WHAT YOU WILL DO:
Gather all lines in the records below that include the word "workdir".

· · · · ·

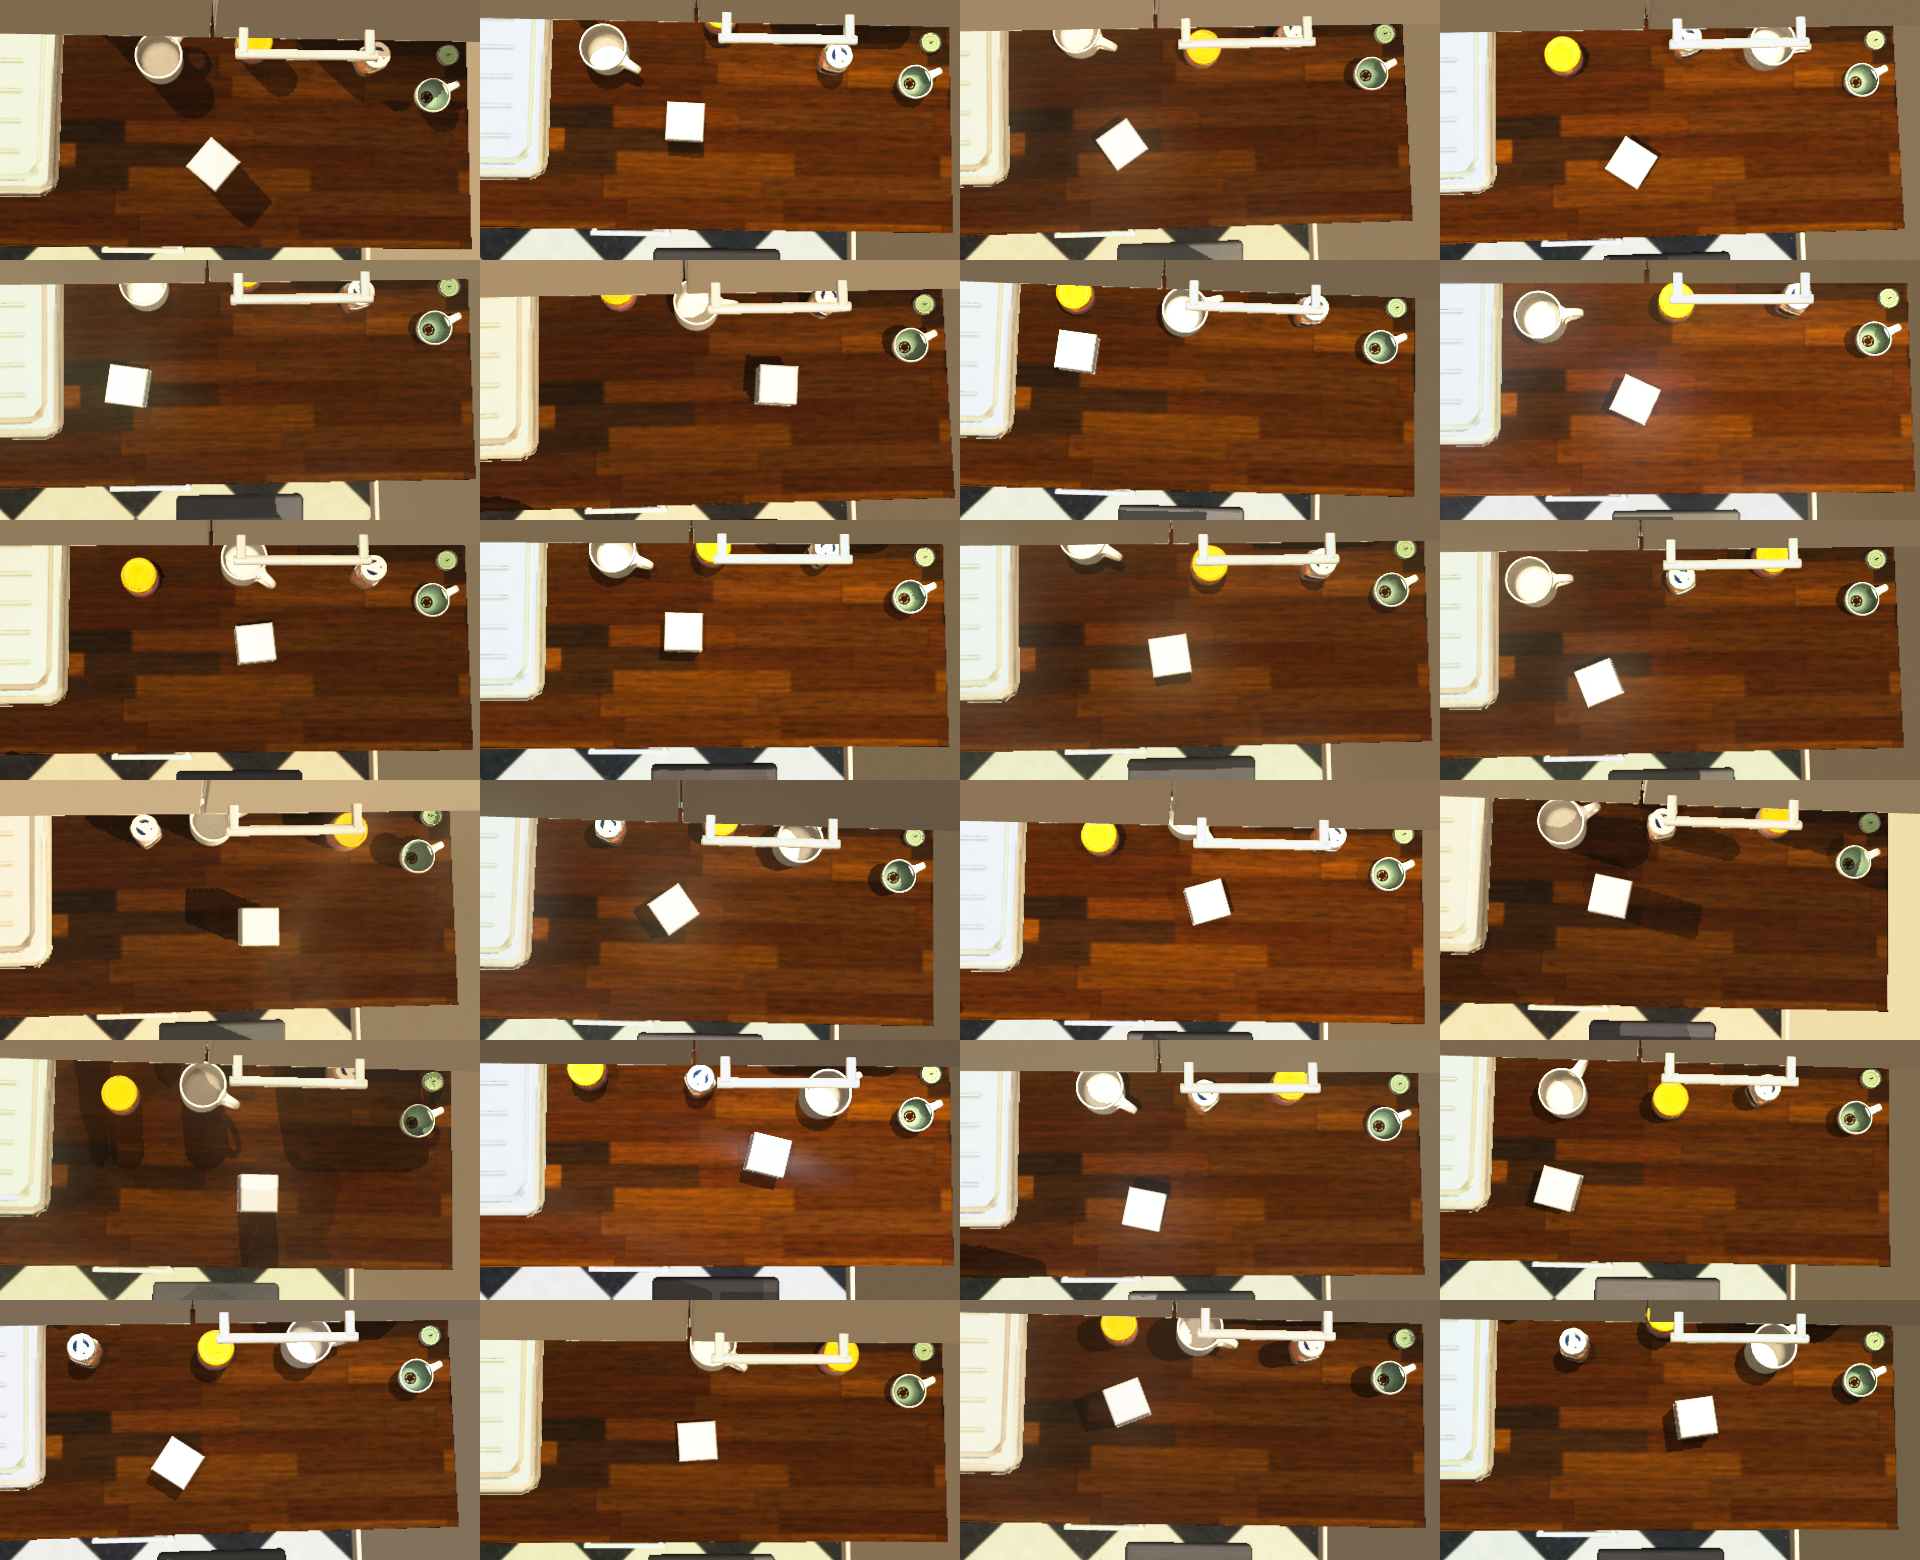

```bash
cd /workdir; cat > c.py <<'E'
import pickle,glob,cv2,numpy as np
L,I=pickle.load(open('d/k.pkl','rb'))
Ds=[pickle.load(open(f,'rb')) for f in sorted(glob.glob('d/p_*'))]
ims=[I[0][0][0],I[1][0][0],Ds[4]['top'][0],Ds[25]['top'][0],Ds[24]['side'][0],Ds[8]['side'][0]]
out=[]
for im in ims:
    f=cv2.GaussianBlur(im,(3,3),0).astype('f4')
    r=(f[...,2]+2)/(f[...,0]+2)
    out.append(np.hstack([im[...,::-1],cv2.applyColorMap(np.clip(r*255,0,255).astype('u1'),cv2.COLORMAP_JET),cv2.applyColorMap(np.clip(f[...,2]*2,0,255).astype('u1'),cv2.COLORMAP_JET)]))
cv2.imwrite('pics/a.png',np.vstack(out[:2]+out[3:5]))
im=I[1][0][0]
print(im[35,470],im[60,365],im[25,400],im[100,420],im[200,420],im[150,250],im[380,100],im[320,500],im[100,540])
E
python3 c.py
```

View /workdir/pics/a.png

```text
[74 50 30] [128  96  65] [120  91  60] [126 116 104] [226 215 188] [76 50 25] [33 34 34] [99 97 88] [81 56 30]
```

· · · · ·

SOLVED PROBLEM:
cd /workdir; cat > c.py <<'E'
View /workdir/pics/a.png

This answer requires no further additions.